Pentingnya Remaja Kenali Diri dan Kesehatan Reproduksinya
Reporter
Tempo.co
Editor
Mitra Tarigan
Senin, 24 Februari 2020 07:40 WIB
TEMPO.CO, Jakarta - Tingginya angka pernikahan ini salah satunya disebabkan oleh kehamilan yang tidak diinginkan pada remaja. Hasil diskusi dengan anak di area pelayanan Wahana Visi Indonesia (WVI), terungkap bahwa banyak remaja yang merasa tabu membicarakan seksualitas kepada orang dewasa. Akibatnya remaja tidak memahami seksualitas dengan baik dan tidak dapat menjalankan peran sosial mereka sebagaimana mestinya.
Untuk menjembatani hal ini, WVI bekerja sama dengan Forum Anak dan Kelompok Remaja di Jakarta mengadakan diskusi mengenai life skill untuk remaja usia 12-18 tahun dengan tema “Aku dan Seksualitasku” di 11 titik di Kecamatan Penjaringan, Jakarta Utara dan Jatinegara, Jakarta Timur. Diskusi dalam bentuk peer education (teman sebaya) ini dibawakan oleh fasilitator yang merupakan pengurus forum Anak Kampung Melayu dan Jakarta TImur, yaitu Alwi (17) dan Khusnul (15). Total ada 23 fasilitator anak yang telah didampingi oleh Wahana Visi Indonesia AP Jakarta ikut terlibat dalam kegiatan. Forum diskusi ini memberi kesempatan remaja untuk belajar bersama melihat jati diri dan perannya dalam masyarakat, serta membantu remaja menyadari perubahan dirinya baik fisik maupun psikologis, serta konsekuensi yang mengikutinya.
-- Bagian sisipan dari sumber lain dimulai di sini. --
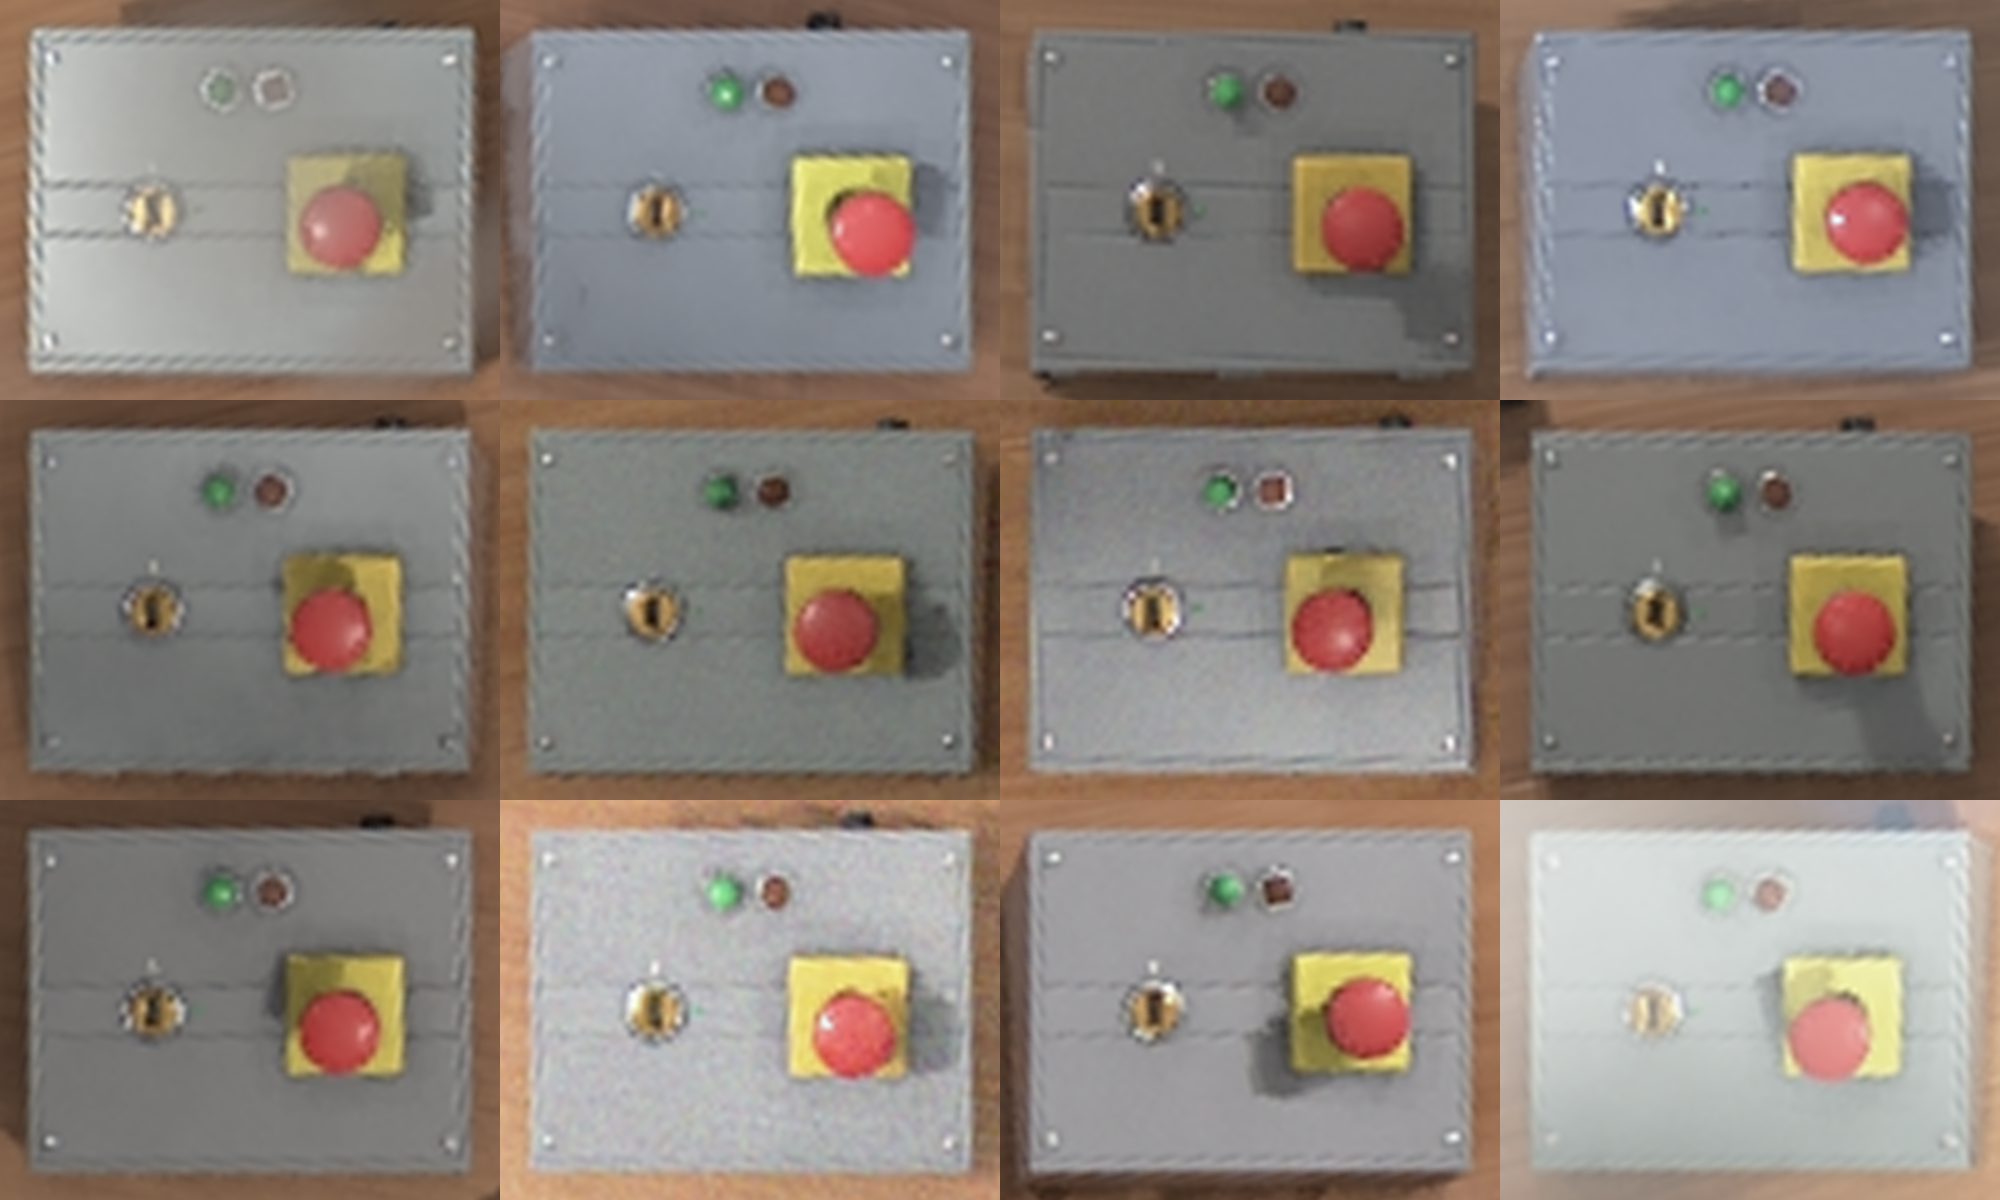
Pada anak usia 12-18 tahun, terjadi perubahan fisik, kognitif dan sosial. Perubahan hormon dan perkembangan organ seksual tengah terjadi. Remaja diajak untuk melihat perbedaan laki-laki dan perempuan dan bagaimana masing-masing orang memiliki keunikan. Penting bagi remaja untuk memahami perbedaan fisik yang ada, sehingga dapat menjaga tubuh dan organ reproduksinya dengan baik serta berperilaku pantas di lingkungan sosialnya. “Diskusi ini merupakan salah satu upaya yang dilakukan oleh WVI agar remaja memiliki pengetahuan dan ketrampilan hidup, sehingga mereka memiliki kepekaan dalam pengambilan keputusan saat ini maupun masa mendatang,” kata Novaria Widowati, Community Engagement and Sponsorship Planning Coordinator WVI Area Program Jakarta dalam keterangan resmi yang diterima Tempo pada 23 Februari 2020.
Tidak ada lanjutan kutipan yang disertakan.